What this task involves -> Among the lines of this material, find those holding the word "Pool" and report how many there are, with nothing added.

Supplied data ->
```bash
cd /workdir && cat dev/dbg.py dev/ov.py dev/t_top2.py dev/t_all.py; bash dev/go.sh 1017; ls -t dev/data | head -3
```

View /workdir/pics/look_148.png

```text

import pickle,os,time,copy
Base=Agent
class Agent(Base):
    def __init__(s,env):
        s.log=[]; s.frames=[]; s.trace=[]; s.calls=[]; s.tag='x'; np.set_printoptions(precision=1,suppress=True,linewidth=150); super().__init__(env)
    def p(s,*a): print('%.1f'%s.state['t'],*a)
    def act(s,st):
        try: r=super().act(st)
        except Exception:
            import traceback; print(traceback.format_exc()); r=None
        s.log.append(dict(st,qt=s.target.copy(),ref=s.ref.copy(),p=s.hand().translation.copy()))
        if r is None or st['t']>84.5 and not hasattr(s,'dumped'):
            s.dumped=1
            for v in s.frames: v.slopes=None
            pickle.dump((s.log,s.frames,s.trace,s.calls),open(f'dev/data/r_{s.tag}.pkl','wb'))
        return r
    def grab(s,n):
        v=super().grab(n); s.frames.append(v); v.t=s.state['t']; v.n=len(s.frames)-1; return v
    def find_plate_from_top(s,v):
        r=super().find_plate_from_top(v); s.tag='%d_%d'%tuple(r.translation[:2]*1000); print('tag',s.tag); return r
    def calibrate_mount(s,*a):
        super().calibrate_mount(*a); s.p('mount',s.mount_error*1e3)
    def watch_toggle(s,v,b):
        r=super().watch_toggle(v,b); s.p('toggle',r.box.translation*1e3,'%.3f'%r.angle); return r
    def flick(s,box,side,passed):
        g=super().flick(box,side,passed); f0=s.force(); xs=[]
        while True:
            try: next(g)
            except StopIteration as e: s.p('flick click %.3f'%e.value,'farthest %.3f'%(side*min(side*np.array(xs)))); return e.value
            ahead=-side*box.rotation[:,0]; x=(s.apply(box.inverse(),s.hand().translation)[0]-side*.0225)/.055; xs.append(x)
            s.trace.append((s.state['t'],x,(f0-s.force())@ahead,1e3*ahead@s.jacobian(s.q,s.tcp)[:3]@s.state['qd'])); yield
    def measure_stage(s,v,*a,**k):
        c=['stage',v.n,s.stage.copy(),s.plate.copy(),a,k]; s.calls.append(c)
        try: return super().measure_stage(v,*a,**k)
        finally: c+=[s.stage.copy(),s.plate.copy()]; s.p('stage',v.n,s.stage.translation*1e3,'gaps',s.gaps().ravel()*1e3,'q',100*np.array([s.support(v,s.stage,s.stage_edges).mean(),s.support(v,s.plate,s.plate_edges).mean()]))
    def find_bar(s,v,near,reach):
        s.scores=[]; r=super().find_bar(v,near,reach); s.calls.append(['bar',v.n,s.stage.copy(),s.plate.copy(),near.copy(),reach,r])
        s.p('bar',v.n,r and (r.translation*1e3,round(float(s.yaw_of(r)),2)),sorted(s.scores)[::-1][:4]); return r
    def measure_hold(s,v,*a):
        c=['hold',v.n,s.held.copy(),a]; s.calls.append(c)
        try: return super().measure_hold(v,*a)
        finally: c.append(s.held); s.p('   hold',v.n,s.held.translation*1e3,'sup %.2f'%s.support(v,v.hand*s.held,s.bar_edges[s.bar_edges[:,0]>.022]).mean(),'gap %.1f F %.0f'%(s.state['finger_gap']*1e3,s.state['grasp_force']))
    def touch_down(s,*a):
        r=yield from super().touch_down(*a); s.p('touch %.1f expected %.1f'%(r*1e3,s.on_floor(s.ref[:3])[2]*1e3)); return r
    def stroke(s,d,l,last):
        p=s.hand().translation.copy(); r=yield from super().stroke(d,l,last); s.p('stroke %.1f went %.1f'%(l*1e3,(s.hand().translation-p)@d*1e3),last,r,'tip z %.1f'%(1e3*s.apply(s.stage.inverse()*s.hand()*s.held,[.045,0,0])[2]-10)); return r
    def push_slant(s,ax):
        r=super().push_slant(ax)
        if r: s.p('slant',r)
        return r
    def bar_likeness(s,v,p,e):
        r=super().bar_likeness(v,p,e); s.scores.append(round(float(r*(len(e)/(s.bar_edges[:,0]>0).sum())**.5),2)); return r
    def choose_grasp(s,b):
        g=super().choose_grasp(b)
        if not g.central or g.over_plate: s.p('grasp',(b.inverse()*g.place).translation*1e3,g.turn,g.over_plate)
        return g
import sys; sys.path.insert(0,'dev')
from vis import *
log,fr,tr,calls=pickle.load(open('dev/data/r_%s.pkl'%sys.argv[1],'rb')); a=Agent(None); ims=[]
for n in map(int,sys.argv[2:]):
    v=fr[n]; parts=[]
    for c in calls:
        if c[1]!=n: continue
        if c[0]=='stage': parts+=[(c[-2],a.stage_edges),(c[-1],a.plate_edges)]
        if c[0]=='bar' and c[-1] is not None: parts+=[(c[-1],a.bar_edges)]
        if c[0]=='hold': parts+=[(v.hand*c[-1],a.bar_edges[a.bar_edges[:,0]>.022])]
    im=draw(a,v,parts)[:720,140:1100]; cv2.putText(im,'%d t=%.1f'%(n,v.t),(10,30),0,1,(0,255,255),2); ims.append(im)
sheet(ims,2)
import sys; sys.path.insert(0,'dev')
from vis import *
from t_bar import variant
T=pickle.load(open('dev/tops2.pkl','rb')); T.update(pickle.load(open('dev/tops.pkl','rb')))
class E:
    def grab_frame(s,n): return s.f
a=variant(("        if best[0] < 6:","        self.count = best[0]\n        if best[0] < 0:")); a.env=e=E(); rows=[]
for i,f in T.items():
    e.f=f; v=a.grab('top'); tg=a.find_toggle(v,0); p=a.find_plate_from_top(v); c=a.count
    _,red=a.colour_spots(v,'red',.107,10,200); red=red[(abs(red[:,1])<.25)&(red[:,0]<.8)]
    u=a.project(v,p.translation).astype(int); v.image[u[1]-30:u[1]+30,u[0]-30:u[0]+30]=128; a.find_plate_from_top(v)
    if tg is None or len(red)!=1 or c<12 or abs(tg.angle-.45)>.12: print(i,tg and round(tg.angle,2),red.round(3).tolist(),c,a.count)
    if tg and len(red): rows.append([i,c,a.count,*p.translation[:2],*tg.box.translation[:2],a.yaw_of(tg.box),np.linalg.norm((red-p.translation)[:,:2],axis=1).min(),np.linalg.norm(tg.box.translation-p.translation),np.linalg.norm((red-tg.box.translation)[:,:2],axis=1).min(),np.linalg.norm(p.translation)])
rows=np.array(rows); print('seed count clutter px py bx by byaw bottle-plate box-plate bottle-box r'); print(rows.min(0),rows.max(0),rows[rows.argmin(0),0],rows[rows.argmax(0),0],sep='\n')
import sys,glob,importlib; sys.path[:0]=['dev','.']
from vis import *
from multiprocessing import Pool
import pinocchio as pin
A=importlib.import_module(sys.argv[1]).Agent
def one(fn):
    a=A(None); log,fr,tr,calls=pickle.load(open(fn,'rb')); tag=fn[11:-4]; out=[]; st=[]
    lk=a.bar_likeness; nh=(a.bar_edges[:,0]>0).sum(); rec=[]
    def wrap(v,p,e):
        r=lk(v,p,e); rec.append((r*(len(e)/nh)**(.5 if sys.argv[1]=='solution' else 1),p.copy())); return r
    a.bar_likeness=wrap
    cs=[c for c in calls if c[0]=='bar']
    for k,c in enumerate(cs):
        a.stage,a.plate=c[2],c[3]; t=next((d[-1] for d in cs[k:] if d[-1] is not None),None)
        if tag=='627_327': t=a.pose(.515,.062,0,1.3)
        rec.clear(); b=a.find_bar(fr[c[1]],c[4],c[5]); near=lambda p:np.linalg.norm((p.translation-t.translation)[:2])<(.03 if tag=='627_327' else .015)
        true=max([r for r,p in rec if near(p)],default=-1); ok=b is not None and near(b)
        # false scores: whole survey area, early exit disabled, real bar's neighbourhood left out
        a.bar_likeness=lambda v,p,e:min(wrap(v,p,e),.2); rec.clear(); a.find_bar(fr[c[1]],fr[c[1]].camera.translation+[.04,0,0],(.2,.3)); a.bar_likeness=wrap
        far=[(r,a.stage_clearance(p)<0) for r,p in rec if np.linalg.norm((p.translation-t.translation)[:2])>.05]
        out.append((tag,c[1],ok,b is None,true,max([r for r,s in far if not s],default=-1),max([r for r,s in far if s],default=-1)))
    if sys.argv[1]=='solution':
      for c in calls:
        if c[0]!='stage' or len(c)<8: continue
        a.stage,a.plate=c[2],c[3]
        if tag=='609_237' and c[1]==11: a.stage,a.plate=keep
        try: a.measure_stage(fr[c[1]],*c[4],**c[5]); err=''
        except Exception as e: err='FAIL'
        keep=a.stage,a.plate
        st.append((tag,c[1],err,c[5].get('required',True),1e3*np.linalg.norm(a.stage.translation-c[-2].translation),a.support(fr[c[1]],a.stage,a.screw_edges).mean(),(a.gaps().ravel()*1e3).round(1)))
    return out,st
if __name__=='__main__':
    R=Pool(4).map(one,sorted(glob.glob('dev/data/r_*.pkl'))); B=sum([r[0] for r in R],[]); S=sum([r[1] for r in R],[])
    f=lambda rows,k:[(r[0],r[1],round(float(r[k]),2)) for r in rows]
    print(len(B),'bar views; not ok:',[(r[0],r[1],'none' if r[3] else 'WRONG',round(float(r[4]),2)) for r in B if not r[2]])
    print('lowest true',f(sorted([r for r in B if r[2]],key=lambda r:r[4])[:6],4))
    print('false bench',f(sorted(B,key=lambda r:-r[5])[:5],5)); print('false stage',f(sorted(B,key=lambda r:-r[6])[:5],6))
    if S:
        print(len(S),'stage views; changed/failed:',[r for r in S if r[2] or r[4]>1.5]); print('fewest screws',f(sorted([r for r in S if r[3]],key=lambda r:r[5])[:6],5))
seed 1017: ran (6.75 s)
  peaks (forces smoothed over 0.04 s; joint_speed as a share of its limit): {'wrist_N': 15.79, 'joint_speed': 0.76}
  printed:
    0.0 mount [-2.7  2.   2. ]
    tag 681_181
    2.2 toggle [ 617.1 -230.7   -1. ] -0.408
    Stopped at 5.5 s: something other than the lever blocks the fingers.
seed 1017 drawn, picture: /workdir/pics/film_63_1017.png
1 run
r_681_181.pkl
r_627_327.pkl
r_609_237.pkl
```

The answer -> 2